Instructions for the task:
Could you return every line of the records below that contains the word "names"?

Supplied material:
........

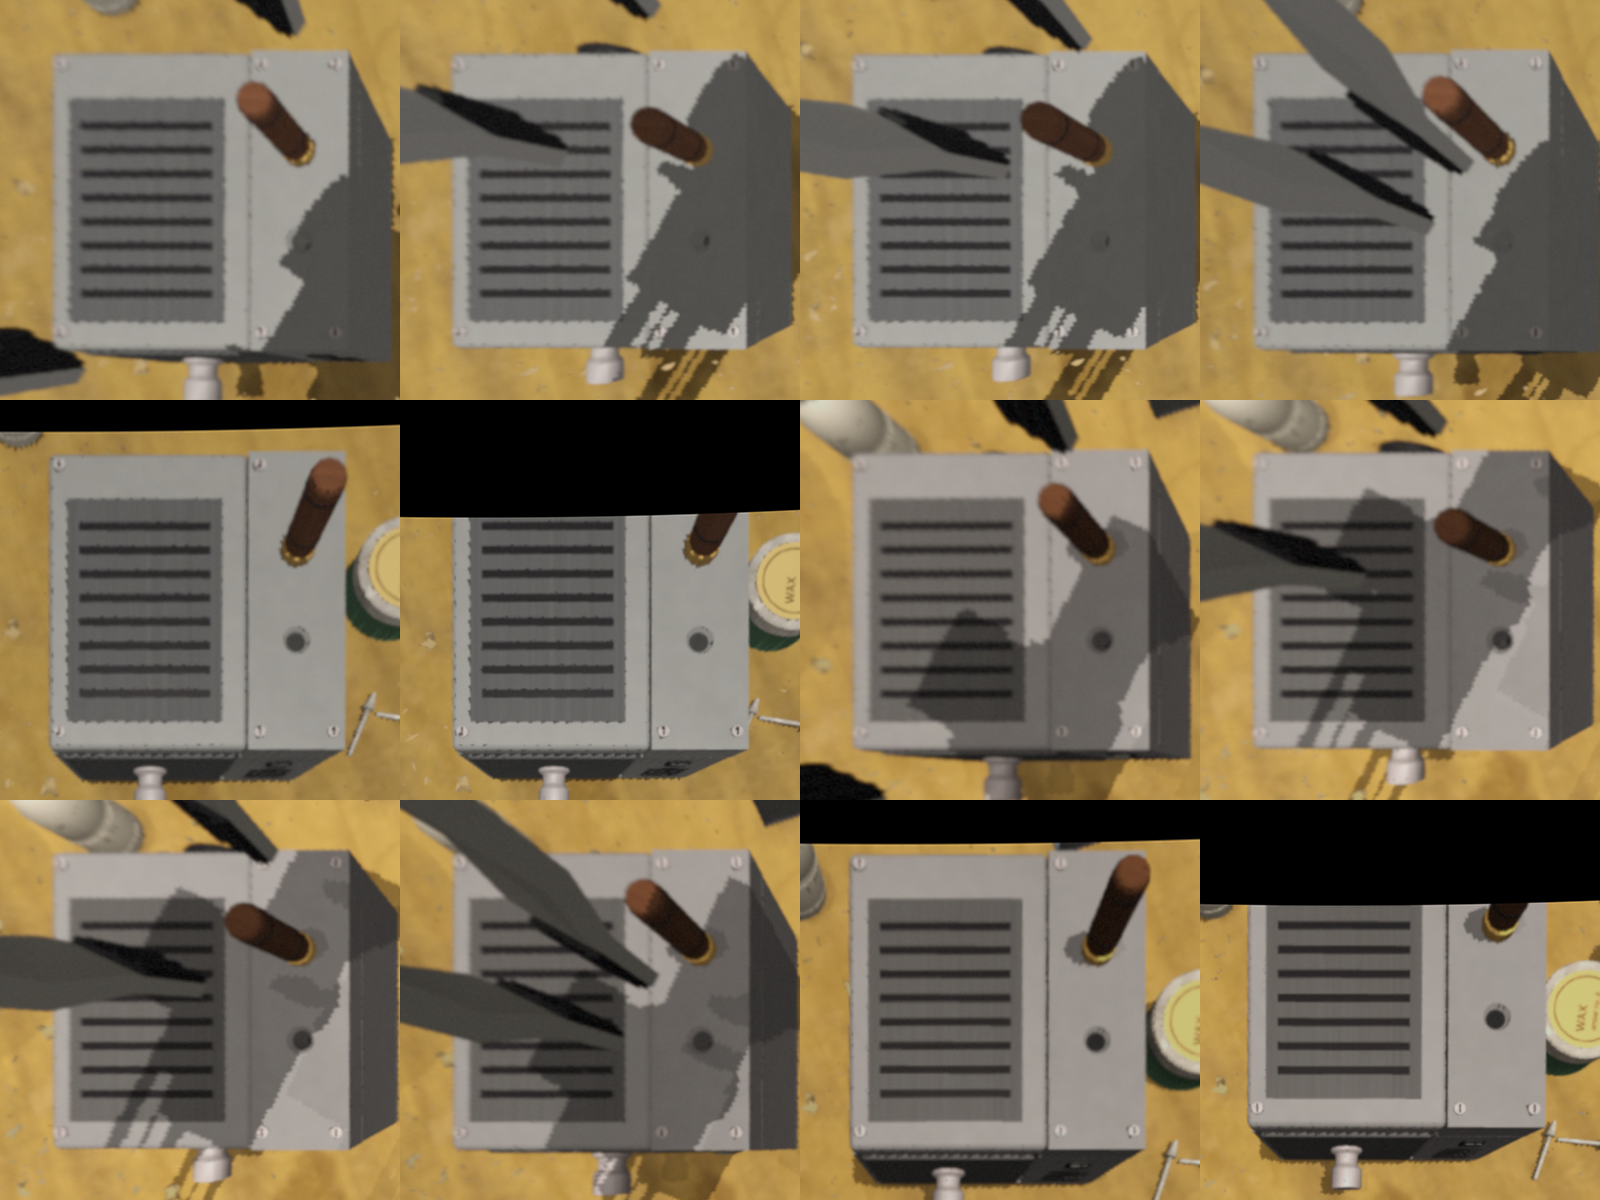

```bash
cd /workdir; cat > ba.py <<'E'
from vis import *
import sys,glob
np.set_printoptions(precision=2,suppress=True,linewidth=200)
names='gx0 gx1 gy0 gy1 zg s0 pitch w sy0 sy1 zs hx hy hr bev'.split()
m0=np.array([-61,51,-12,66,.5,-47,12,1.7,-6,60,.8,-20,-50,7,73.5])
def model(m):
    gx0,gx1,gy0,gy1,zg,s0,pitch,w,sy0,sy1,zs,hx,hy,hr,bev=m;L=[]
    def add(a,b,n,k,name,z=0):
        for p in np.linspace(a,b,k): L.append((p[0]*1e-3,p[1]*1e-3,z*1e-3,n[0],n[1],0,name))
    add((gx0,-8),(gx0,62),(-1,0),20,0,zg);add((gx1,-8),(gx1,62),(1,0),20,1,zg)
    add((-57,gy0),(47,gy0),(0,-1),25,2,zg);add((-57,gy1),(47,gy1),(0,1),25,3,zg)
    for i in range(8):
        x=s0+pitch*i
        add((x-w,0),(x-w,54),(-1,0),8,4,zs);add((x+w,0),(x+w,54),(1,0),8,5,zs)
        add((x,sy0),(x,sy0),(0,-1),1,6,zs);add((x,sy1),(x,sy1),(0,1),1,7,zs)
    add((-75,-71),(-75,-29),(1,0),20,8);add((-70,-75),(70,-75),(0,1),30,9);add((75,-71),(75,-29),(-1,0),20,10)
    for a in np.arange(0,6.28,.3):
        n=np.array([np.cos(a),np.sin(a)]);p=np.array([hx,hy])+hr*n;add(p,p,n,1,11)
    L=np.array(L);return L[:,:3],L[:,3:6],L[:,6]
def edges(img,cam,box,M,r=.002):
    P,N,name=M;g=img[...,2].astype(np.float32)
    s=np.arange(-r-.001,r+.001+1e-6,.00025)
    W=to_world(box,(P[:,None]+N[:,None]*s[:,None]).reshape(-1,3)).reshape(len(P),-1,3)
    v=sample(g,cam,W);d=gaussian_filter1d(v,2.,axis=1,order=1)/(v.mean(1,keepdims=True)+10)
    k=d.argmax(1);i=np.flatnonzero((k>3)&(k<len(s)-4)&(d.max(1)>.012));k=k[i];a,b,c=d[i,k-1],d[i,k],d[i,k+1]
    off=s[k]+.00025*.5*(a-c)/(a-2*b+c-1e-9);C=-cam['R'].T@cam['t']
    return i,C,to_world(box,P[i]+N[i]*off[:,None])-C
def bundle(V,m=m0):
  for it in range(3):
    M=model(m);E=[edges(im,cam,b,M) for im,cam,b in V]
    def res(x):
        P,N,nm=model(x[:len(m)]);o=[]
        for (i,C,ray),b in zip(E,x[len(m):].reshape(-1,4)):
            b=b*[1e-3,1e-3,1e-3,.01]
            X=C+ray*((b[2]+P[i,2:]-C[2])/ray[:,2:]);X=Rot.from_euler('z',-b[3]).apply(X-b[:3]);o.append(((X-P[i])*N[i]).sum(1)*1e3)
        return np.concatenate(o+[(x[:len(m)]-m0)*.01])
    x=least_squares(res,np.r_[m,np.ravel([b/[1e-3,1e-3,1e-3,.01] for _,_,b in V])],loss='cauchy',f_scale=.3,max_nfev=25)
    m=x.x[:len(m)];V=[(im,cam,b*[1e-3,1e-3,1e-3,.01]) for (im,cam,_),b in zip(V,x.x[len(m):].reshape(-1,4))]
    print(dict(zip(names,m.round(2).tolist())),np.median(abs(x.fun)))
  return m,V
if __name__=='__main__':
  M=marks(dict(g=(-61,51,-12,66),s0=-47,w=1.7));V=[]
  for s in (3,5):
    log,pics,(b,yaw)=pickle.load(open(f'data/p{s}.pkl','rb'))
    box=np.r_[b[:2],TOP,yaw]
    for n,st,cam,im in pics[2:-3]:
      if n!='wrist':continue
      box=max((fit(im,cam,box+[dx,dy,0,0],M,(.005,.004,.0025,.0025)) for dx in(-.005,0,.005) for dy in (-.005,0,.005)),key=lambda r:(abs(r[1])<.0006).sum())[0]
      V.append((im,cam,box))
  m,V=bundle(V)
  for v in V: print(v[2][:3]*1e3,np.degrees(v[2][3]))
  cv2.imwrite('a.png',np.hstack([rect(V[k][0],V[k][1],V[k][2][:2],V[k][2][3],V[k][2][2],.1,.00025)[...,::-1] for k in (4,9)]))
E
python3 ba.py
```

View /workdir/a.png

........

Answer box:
names='gx0 gx1 gy0 gy1 zg s0 pitch w sy0 sy1 zs hx hy hr bev'.split()
    print(dict(zip(names,m.round(2).tolist())),np.median(abs(x.fun)))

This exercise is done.